Reversible coordinative binding and separation of sulfur dioxide in a robust metal–organic framework with open copper sites

Emissions of SO 2 from flue gas and marine transport have detrimental impacts on the environment and human health, but SO 2 is also an important industrial feedstock if it can be recovered, stored and transported efficiently. Here we report the exceptional adsorption and separation of SO 2 in a porous material, [Cu 2 (L)] (H 4 L = 4′,4‴-(pyridine-3,5-diyl)bis([1,1′-biphenyl]-3,5-dicarboxylic acid)), MFM-170. MFM-170 exhibits fully reversible SO 2 uptake of 17.5 mmol g −1 at 298 K and 1.0 bar, and the SO 2 binding domains for trapped molecules within MFM-170 have been determined. We report the reversible coordination of SO 2 to open Cu( ii ) sites, which contributes to excellent adsorption thermodynamics and selectivities for SO 2 binding and facile regeneration of MFM-170 after desorption.
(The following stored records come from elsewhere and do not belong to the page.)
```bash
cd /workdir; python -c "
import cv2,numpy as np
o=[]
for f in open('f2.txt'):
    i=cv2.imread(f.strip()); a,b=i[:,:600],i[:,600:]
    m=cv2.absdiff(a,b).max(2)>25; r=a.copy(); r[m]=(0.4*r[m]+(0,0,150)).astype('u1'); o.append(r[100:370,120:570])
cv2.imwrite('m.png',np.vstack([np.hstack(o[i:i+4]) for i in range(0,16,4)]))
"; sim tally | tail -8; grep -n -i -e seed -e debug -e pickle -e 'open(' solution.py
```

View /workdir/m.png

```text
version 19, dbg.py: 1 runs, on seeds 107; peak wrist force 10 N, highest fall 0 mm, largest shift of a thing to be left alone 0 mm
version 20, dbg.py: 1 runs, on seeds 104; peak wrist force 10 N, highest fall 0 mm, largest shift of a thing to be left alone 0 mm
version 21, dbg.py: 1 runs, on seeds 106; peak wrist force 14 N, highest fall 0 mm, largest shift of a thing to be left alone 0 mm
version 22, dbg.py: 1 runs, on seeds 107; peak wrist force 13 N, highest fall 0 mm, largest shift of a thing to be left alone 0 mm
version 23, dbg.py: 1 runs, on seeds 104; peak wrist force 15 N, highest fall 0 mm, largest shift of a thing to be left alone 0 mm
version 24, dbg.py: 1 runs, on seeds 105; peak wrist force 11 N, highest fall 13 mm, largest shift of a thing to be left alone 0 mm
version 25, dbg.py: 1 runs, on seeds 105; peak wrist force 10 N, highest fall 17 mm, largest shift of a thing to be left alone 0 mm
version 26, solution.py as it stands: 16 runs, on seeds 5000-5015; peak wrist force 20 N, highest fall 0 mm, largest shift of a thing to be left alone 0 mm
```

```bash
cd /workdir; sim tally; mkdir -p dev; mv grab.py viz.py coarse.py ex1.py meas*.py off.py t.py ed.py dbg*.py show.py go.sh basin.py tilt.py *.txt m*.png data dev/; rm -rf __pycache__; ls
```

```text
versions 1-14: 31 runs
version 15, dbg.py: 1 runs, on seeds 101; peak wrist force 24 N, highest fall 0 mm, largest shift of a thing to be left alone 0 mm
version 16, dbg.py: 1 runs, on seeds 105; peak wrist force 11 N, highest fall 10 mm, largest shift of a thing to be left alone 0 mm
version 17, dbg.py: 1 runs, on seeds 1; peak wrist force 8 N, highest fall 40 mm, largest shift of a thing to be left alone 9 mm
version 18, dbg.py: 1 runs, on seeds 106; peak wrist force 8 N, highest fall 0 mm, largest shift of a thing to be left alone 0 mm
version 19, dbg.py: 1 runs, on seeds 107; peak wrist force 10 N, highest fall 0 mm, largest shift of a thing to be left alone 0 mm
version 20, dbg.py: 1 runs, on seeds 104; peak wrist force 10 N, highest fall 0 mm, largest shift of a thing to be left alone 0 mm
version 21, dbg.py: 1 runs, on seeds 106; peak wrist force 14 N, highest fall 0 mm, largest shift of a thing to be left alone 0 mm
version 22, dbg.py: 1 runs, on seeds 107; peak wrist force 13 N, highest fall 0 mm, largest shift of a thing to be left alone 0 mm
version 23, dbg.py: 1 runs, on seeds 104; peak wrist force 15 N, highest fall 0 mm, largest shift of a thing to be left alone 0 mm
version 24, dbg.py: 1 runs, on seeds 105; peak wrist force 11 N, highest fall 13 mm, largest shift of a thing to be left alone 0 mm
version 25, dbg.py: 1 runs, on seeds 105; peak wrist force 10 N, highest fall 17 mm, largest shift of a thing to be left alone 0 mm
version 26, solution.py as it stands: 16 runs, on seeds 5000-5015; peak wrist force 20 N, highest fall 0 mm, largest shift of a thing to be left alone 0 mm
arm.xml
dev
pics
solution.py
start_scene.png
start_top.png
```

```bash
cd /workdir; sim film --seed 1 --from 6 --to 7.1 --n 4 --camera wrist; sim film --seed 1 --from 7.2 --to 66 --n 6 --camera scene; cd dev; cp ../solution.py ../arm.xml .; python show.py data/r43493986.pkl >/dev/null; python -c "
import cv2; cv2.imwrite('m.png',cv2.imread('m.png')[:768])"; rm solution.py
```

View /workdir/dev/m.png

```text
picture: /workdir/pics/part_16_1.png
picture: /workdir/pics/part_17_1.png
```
MFM-170 is stable to water, acid and base and shows great promise for the dynamic separation of SO 2 from simulated flue gas mixtures, as confirmed by breakthrough experiments. Metal–organic framework capture materials could reduce the environmental impact of SO 2 emissions but can have limited stability and poor reversibility. Here, a metal–organic framework with open Cu( ii ) sites with fully reversible SO 2 uptake of 17.5 mmol g −1 under ambient conditions is reported.